On Nov. 25, the state Department of Transportation (DOT) Harbors Division will decide whether to raise fees (tariffs) to redevelop the former Kapalama Military Reservation (KMR) in Honolulu. Wharfage rates would jump 47 percent over three years. This action follows costly site preparation; removal of paying tenants; demolition of historic structures; and construction of a costly, temporary road this year.
However, in the eight years since the idea was floated, much has changed. Shipping lines have consolidated; efficient ships have entered service; automation has gained broader acceptance in the industry; competing priorities have emerged; and the state embarked on other costly projects.

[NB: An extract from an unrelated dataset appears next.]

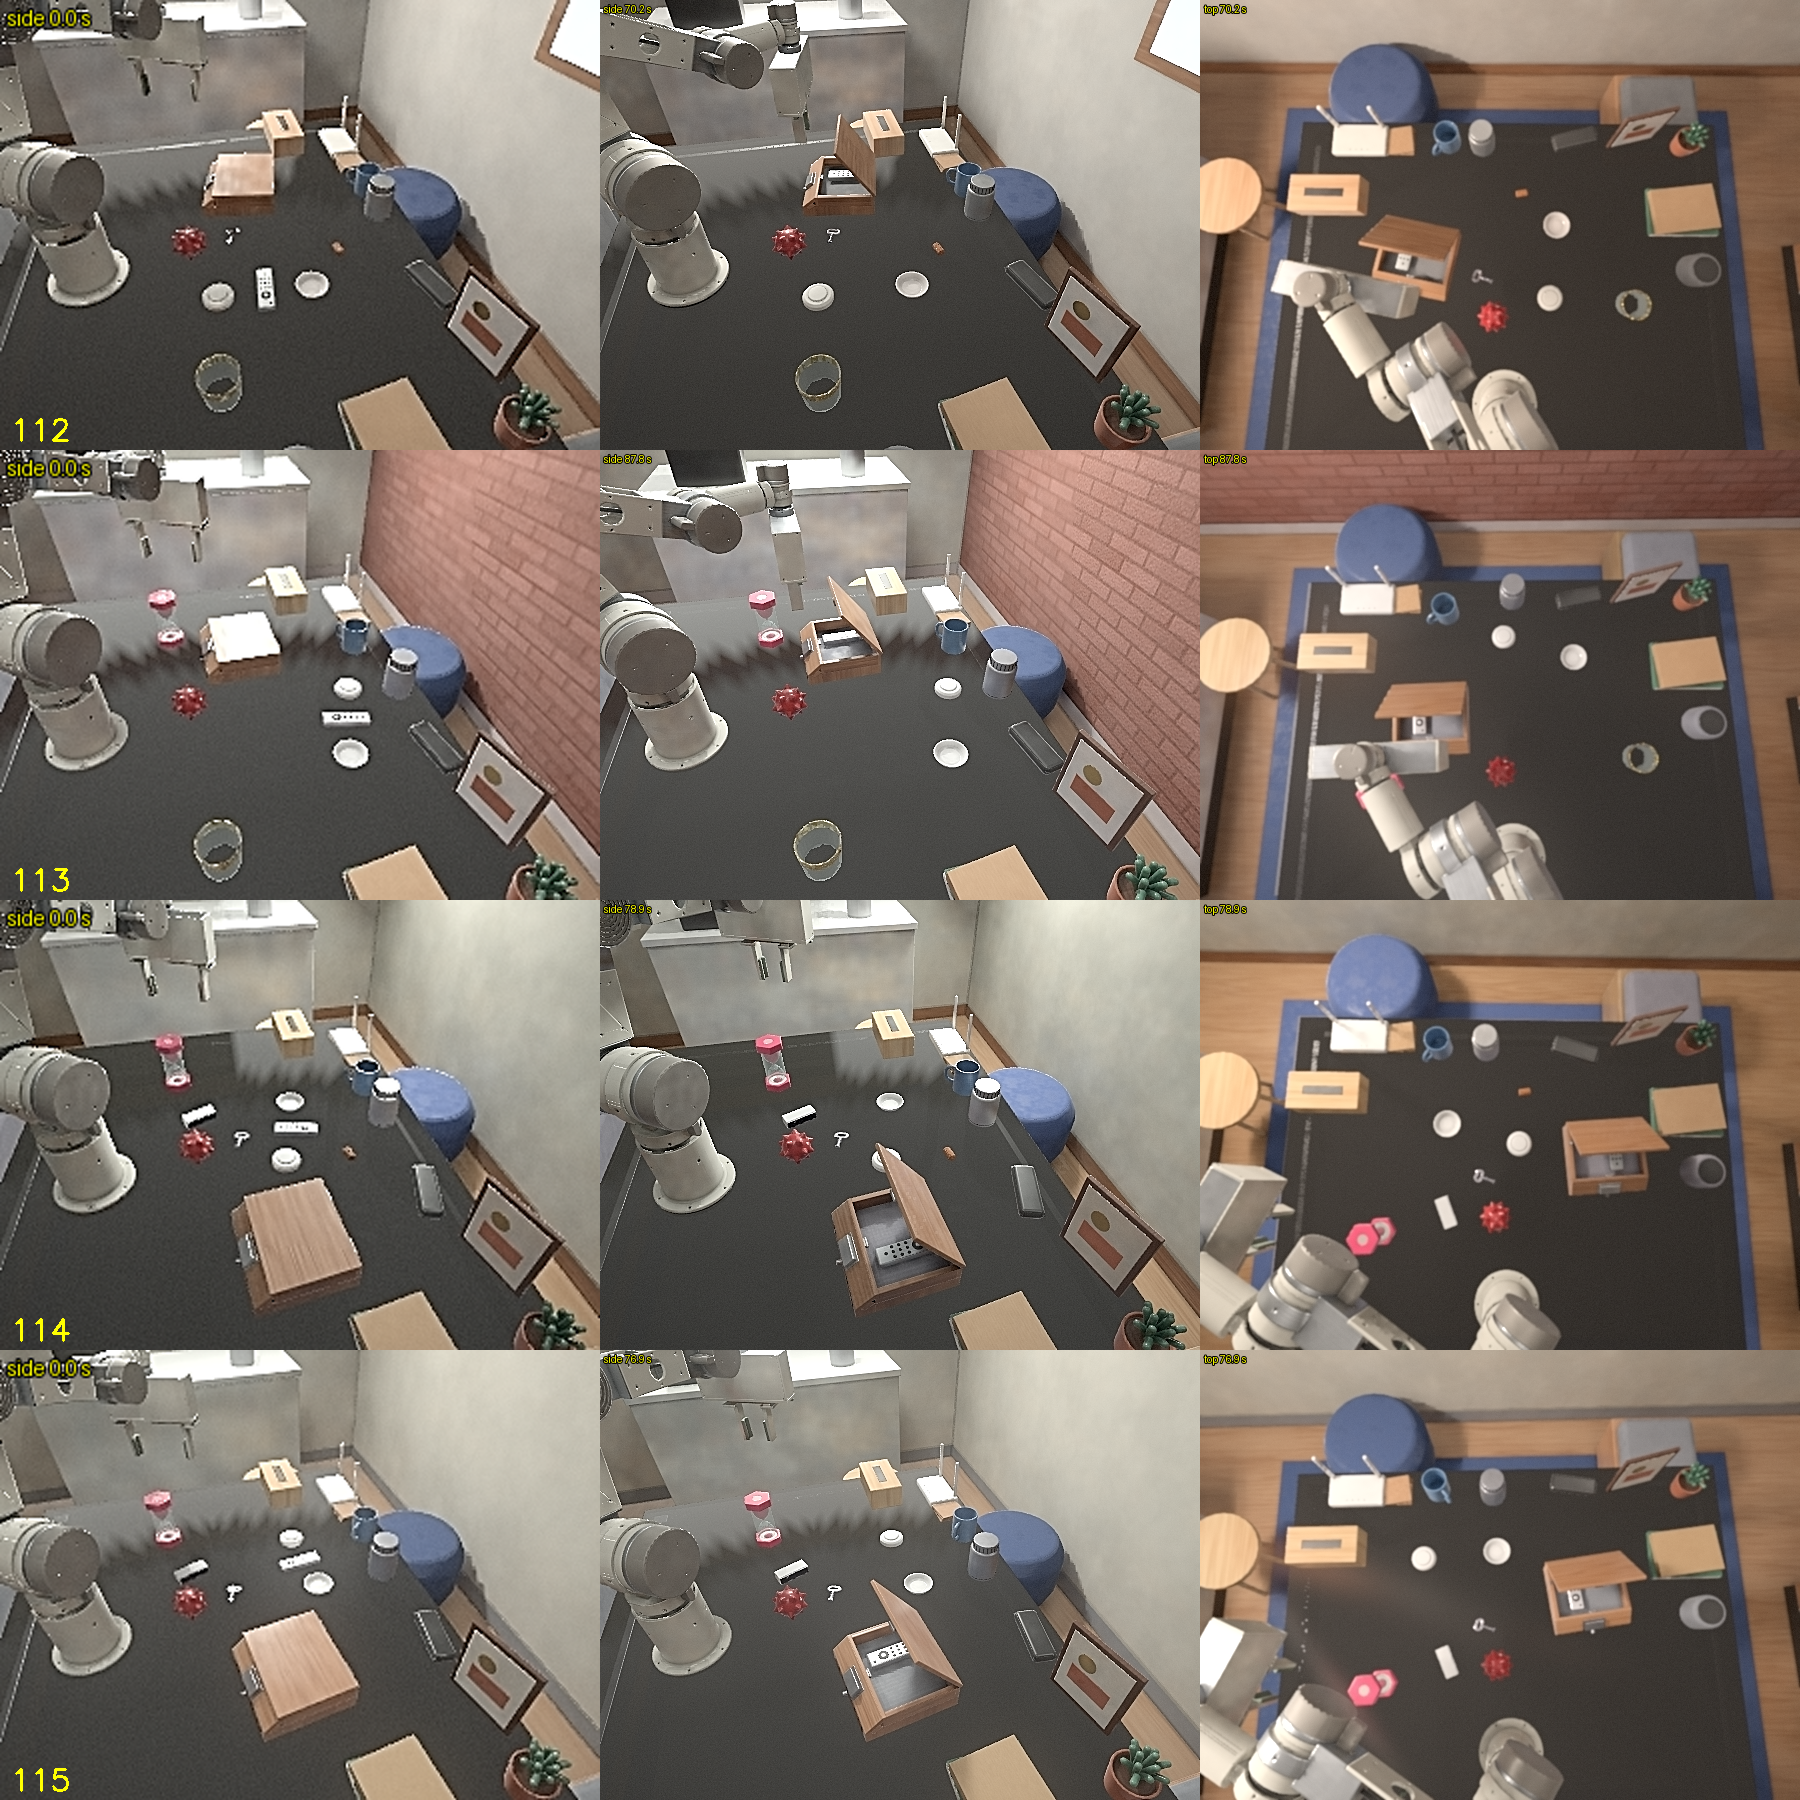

This project may well justify its final cost, and I for one will be rooting for it — but given our experience building the rail, and failure with the interisland ferry —prudence demands a great deal of rigor. To that end, consider:
>> Return on investment. What do Hawaii’s consumers get to justify consecutive, double-digit increases? In exchange for state funding, has DOT extracted commitments from new tenants to employ state-of-the-art automation, as is used around the world? What independent studies confirm this to be the best use of funds and produce the highest rate of return? Is there a current cost-benefit analysis?
>> Affordability. What third-party expertise will oversee life-cycle costs? Have plans/calculations been made widely available for public scrutiny? Can Harbors fund both Kapalama and vital energy needs at Kalaeloa? Have displaced tenants received consideration or financial assistance, and was anyone afforded below-market rent for new spaces? Do costs include funds to reconfigure medians on Sand Island to alleviate truck traffic? What commitments does DOT have that berths will be dredged?
>> Alternatives. Could an operator develop the site at its own expense in exchange for a long-term contract? What options are there to building a nearly half-billion-dollar yard? Did DOT explore an intermodal rail connection to carry chassis’ to/from West Oahu during nonpeak times to reduce truck traffic and congestion?
>> Opportunity cost. What is the total of backlogged capital and maintenance requests from managers on neighbor islands? What are the effects upon current and future maintenance? How much debt remains on the Superferry? Does the project include funds for planned obsolescence (and replacement) of the fixed Sand Island Bridge in order to reopen a critical “back door” in the event the sole harbor entrance is blocked (as recommended in past studies)?
>> Sustainability. Who signed a lease or permit to use the new yard, and was this redeveloped property made available to all through an open, transparent process? Have previous container and cargo projections for the port materialized? With the demise of Horizon lines, and ongoing consolidation of lines worldwide, is additional yard space needed most? How has the Harbors fund and credit rating been affected by the loss of revenue from former KMR tenants?
> Buy-in. When were lawmakers brought fully into the process/price? Is the environmental impact statement valid? What effect has eviction of former tenants been on commercial real estate? Is the proposal supported by a current Harbor Master Plan and by all of the diverse stakeholders in the last plan?
There are many wise, experienced and expert opinions on port development within the international port community. They would likely offer a better assessment of the potential and pitfalls of such a costly project; their insights should be consulted and openly shared.
As an island state, Hawaii critically depends upon the marine transportation system. However, “getting it right” requires that we reach beyond our near-shore views and perceptions lest we build something that we cannot afford — or worse, that we work ourselves into another Superferry predicament that missed key considerations, and to this day, remains an underutilized terminal and visible reminder about the importance of comprehensive planning in the 21st century.
A public hearing in the wharfage rates will be held 6 p.m. Wednesday at the Pier 11 Terminal (700 Fort St.). For details on the harbors proposal, see 808ne.ws/2g4EAlr.